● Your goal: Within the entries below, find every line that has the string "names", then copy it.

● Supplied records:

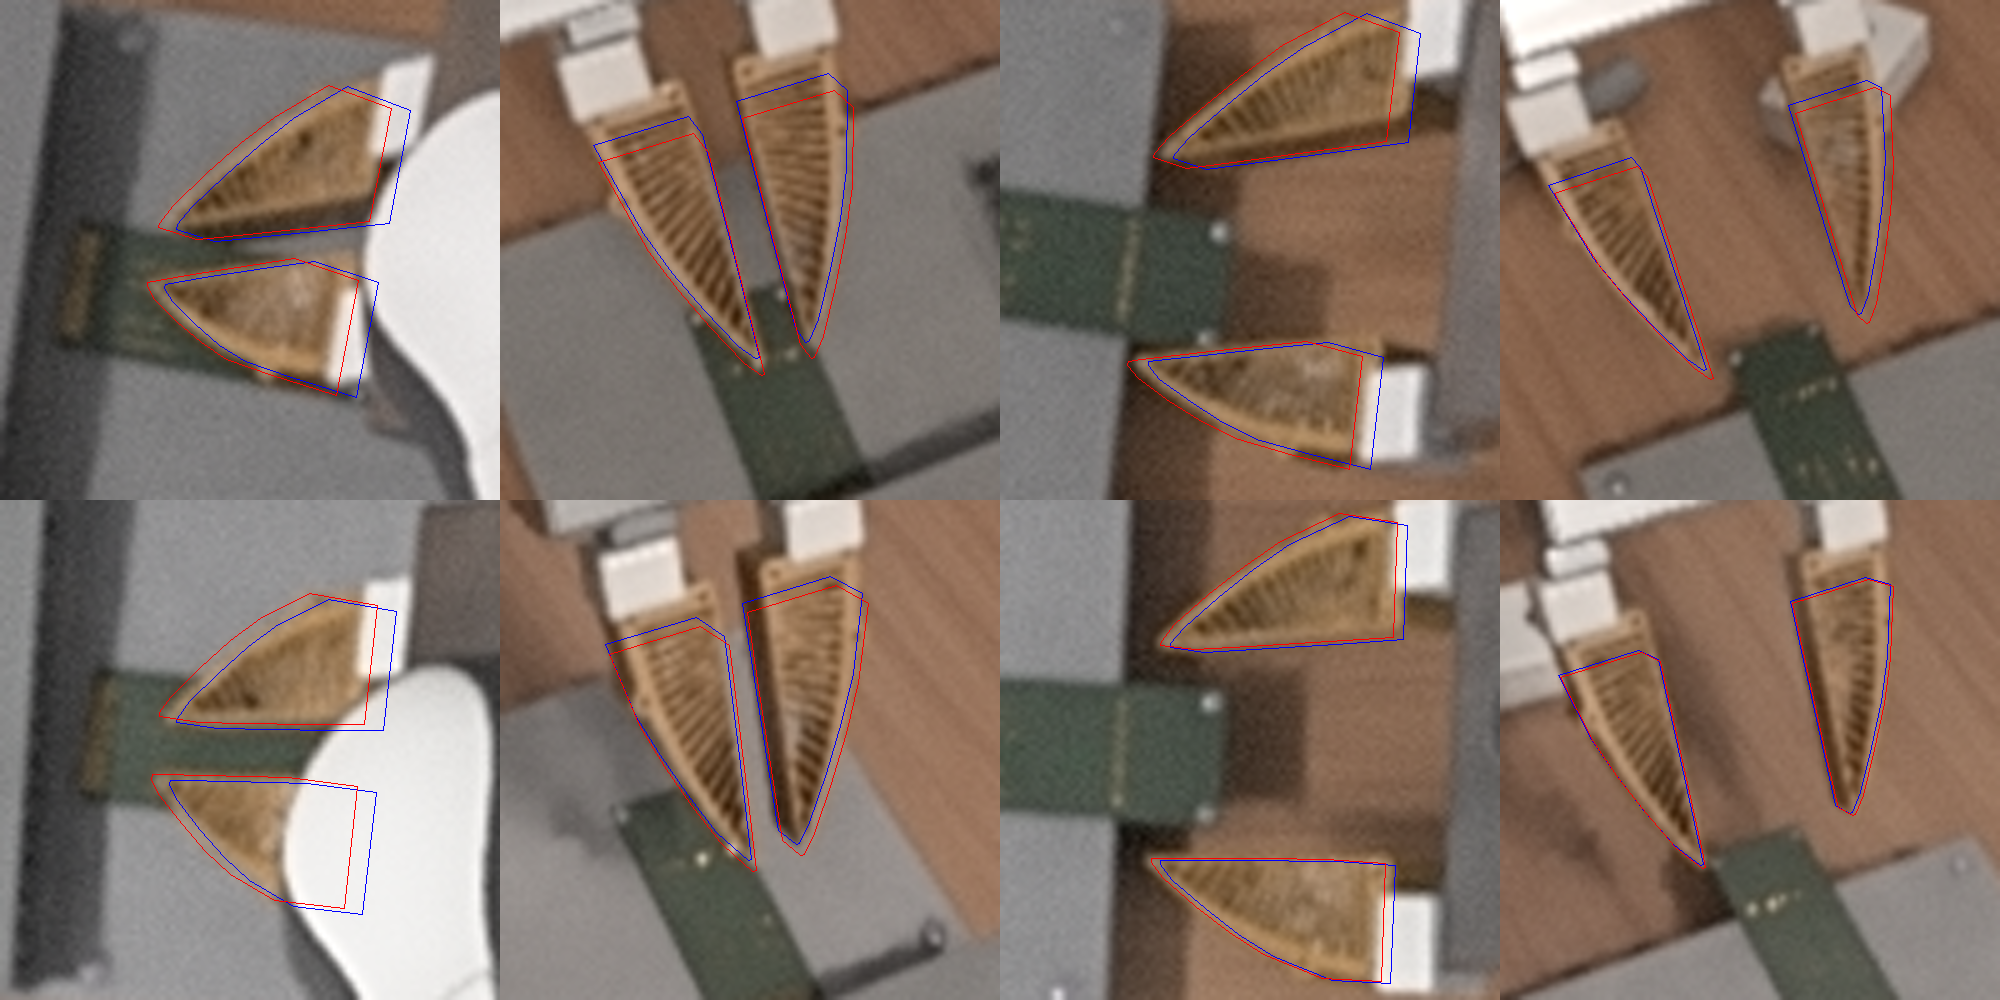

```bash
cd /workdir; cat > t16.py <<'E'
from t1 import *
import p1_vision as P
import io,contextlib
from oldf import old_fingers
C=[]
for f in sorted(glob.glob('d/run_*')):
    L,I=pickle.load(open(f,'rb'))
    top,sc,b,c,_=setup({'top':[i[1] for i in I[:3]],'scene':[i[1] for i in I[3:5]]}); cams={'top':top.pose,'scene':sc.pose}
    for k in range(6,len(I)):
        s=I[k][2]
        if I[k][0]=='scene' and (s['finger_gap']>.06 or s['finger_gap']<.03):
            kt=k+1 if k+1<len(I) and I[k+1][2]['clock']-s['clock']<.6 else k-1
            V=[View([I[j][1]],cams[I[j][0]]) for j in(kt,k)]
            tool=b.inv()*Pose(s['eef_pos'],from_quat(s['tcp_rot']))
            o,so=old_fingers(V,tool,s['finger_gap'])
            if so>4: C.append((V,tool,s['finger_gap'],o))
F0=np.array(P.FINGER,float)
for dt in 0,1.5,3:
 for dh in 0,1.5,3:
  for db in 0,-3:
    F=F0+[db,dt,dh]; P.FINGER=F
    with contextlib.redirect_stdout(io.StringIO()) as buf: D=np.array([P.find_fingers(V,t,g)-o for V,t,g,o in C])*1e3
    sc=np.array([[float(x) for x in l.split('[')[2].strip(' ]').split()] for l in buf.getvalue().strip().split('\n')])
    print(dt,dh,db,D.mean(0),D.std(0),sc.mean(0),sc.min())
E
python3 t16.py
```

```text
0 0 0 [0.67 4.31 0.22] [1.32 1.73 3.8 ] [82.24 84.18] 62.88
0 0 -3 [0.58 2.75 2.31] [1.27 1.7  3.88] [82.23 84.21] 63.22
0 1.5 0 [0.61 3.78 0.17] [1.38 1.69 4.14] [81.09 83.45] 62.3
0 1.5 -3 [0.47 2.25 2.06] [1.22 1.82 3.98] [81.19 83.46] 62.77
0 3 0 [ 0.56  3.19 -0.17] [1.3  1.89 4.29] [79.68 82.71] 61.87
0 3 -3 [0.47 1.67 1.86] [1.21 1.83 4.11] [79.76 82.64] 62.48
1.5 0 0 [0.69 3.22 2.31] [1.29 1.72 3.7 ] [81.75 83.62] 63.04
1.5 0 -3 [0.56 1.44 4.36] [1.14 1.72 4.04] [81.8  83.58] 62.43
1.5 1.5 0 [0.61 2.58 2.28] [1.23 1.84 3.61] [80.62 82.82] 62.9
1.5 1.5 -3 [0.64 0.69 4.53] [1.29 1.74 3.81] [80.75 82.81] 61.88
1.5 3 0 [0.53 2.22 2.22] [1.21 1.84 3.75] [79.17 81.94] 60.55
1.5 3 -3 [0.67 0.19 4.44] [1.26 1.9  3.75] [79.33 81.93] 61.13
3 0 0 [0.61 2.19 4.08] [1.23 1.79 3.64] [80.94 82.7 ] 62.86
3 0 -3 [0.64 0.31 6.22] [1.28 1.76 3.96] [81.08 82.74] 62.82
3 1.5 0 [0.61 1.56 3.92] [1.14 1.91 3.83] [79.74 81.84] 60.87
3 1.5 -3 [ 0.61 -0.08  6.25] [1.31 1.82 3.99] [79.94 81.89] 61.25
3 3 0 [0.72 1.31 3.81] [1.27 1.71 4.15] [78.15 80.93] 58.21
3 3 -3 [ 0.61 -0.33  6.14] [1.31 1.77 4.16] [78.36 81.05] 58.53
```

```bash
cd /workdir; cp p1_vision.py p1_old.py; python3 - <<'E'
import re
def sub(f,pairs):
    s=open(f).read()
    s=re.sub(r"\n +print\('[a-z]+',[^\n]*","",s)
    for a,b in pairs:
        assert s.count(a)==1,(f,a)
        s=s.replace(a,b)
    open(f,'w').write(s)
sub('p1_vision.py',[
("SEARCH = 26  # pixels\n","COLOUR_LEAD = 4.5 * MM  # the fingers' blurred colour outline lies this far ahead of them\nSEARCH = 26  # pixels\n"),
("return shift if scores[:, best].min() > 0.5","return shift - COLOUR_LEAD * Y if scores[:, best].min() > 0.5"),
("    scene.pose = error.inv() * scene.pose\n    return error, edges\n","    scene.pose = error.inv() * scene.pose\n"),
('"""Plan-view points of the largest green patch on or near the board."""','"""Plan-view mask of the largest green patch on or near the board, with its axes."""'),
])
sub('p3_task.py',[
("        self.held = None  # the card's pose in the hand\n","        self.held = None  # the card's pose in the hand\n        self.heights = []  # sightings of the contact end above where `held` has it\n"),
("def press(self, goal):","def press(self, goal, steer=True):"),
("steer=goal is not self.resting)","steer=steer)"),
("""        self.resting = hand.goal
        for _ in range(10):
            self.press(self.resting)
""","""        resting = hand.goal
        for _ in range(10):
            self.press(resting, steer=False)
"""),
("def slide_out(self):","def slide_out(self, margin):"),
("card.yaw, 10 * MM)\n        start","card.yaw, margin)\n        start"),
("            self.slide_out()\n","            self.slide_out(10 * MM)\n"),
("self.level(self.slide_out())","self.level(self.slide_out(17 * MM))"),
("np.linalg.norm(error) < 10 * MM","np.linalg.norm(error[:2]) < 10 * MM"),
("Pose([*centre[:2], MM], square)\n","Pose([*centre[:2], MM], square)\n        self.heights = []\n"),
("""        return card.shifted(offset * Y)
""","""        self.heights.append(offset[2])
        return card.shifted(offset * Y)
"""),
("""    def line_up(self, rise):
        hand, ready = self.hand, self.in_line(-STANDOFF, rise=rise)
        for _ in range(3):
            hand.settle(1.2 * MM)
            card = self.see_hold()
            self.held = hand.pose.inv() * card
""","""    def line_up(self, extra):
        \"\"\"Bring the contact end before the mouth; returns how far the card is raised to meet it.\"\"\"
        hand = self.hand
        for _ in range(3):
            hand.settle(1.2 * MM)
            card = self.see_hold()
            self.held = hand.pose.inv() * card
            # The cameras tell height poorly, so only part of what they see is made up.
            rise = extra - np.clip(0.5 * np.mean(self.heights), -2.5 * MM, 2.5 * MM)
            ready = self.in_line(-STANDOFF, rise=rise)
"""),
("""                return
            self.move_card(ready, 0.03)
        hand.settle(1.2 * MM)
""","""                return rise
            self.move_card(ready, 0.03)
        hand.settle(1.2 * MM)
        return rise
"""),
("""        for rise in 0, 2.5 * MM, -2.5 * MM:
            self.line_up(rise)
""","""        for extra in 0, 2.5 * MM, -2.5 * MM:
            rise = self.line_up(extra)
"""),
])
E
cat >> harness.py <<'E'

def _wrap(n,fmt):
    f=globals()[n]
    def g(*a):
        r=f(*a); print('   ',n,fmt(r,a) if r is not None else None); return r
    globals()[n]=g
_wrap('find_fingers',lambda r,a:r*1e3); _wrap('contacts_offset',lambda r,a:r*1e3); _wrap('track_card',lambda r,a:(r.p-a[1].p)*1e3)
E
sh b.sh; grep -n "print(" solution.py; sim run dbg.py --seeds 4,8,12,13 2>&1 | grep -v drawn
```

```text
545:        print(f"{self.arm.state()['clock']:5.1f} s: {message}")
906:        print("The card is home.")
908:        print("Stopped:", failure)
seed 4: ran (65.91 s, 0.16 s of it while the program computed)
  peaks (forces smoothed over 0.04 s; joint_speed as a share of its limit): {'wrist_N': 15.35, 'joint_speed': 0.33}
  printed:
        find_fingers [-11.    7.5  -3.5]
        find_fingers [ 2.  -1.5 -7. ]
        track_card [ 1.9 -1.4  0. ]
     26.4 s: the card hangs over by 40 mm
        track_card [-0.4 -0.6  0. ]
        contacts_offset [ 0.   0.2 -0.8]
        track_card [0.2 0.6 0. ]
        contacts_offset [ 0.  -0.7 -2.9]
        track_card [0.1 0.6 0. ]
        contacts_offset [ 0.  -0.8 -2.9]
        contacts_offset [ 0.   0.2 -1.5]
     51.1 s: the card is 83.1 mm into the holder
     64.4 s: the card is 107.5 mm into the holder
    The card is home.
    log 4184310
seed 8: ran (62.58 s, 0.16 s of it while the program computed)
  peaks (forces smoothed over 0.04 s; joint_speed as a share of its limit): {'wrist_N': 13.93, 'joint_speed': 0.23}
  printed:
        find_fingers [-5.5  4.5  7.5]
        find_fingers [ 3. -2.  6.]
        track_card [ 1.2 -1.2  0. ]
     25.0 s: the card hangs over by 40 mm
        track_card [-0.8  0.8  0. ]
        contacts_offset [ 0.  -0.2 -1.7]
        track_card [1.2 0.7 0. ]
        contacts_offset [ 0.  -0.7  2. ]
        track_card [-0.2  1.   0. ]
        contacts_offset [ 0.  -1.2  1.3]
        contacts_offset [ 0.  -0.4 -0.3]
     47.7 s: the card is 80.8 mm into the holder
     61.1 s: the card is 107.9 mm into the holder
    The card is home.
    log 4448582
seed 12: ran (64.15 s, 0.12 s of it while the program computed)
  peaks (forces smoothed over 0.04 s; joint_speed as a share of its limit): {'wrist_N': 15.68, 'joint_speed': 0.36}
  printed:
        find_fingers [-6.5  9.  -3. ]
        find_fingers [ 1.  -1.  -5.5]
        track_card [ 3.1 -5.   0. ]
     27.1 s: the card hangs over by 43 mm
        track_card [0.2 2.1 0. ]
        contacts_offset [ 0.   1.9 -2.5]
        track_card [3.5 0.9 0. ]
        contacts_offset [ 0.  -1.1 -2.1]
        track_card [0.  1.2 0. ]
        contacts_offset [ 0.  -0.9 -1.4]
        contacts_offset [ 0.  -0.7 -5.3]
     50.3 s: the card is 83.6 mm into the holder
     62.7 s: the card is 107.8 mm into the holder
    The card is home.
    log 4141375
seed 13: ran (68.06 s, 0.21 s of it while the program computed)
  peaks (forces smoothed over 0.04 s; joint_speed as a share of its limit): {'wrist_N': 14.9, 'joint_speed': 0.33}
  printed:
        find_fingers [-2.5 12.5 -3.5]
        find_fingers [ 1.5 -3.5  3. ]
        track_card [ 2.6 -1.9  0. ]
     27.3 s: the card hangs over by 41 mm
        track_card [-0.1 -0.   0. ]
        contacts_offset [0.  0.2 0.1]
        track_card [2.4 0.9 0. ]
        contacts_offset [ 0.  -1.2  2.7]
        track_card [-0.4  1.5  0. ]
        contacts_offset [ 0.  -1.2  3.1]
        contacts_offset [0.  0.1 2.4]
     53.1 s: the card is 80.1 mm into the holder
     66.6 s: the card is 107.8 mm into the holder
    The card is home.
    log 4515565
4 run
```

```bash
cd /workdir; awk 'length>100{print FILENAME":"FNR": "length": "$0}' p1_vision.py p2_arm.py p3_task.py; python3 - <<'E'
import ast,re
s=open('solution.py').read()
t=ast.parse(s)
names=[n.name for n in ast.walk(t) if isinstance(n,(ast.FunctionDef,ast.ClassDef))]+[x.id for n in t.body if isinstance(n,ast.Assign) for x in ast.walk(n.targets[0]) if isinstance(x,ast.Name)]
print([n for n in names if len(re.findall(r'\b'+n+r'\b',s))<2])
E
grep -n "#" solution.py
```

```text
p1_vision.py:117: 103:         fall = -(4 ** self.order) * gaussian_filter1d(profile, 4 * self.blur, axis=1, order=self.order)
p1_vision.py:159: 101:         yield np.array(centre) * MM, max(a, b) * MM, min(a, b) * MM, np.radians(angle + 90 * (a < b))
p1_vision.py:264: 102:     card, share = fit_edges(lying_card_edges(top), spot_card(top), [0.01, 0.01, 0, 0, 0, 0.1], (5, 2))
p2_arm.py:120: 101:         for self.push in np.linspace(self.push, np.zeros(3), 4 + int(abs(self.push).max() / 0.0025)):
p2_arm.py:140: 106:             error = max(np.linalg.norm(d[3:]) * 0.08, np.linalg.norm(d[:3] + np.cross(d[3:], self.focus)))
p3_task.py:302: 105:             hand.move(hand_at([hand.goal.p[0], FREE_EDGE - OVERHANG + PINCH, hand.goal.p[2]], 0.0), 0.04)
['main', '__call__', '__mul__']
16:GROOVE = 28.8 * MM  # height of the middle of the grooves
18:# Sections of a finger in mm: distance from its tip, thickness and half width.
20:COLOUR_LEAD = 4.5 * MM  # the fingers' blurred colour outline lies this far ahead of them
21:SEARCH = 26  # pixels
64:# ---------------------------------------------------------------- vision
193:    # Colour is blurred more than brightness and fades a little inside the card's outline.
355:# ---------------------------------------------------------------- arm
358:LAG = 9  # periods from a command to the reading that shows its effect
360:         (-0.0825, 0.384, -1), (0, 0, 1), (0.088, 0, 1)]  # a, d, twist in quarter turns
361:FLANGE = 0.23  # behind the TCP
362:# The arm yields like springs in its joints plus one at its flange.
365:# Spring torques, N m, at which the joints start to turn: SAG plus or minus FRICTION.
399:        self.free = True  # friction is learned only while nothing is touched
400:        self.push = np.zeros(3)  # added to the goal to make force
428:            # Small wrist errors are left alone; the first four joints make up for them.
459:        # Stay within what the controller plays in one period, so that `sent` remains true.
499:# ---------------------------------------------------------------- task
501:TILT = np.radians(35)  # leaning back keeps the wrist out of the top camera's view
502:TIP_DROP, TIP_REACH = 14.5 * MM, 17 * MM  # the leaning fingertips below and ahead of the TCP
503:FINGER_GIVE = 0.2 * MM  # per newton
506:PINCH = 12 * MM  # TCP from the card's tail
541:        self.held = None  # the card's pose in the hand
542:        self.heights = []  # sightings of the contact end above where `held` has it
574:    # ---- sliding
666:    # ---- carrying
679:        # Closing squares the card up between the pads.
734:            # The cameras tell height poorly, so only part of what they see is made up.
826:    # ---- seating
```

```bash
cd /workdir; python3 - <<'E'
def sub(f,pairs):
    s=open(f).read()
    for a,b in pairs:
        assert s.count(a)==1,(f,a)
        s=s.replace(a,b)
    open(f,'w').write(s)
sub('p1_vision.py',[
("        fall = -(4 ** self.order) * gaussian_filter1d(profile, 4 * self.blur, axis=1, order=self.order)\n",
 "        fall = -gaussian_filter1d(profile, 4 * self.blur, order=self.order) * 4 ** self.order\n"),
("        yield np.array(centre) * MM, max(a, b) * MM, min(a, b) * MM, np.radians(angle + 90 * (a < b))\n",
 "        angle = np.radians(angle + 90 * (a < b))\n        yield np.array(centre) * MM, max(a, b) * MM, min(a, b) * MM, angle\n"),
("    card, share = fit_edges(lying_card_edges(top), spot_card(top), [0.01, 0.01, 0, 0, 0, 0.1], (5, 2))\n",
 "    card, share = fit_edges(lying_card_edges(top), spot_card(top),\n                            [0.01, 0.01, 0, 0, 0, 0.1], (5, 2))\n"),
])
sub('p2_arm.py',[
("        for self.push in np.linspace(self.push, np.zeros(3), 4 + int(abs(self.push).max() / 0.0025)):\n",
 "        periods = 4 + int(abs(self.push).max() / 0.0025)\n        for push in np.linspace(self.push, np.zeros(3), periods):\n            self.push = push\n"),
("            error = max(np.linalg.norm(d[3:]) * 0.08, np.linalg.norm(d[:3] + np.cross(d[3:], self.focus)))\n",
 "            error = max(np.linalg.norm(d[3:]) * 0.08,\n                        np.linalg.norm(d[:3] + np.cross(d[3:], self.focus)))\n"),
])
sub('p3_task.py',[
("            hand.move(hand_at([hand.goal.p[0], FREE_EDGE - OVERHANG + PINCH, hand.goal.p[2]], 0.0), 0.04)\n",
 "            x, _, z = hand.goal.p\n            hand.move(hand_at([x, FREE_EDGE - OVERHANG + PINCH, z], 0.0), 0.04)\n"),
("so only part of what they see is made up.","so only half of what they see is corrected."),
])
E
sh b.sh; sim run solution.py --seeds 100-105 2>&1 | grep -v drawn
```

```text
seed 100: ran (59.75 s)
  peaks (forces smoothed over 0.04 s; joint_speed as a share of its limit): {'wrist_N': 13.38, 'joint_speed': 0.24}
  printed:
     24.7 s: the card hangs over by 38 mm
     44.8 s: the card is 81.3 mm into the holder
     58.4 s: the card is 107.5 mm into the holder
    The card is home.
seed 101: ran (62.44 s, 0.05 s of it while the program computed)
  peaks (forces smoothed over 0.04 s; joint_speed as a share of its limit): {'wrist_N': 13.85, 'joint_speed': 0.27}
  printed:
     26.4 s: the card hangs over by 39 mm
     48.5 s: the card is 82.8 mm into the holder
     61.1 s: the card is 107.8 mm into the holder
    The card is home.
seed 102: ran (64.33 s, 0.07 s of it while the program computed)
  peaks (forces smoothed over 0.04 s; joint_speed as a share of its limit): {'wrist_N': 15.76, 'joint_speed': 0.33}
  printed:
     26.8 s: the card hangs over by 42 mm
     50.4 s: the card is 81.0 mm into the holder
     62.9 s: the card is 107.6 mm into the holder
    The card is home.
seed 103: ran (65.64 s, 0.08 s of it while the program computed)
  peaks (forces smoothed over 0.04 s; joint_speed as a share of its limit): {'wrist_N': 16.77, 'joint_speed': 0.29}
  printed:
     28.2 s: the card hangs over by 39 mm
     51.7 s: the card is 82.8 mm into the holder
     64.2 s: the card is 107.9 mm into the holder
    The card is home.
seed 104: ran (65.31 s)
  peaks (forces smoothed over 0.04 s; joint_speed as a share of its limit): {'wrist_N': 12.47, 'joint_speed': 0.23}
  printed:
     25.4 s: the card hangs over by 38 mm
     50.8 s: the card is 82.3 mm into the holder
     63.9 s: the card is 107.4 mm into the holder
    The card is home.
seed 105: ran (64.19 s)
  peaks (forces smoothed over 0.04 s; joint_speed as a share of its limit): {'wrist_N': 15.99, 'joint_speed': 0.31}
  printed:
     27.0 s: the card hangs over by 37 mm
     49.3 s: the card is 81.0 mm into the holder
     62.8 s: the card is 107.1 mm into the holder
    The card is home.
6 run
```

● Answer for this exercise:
names=[n.name for n in ast.walk(t) if isinstance(n,(ast.FunctionDef,ast.ClassDef))]+[x.id for n in t.body if isinstance(n,ast.Assign) for x in ast.walk(n.targets[0]) if isinstance(x,ast.Name)]
print([n for n in names if len(re.findall(r'\b'+n+r'\b',s))<2])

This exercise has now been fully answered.